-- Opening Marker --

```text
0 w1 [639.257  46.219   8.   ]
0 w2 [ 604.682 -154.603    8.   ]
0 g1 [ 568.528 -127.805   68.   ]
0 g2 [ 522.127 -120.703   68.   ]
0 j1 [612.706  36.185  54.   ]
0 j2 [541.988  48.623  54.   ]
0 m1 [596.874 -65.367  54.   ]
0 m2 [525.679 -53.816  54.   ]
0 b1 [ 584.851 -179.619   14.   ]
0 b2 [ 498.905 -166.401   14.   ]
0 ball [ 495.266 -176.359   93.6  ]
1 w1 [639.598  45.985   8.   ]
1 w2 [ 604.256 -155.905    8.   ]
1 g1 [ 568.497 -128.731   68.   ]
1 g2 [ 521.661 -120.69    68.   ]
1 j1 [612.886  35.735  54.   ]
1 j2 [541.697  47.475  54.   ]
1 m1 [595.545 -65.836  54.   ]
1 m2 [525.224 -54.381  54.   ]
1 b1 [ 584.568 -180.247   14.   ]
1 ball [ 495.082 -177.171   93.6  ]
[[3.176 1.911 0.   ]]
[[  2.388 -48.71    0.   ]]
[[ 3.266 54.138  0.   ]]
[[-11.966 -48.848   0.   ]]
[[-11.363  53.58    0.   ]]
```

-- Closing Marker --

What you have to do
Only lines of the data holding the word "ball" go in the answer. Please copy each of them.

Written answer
0 ball [ 495.266 -176.359   93.6  ]
1 ball [ 495.082 -177.171   93.6  ]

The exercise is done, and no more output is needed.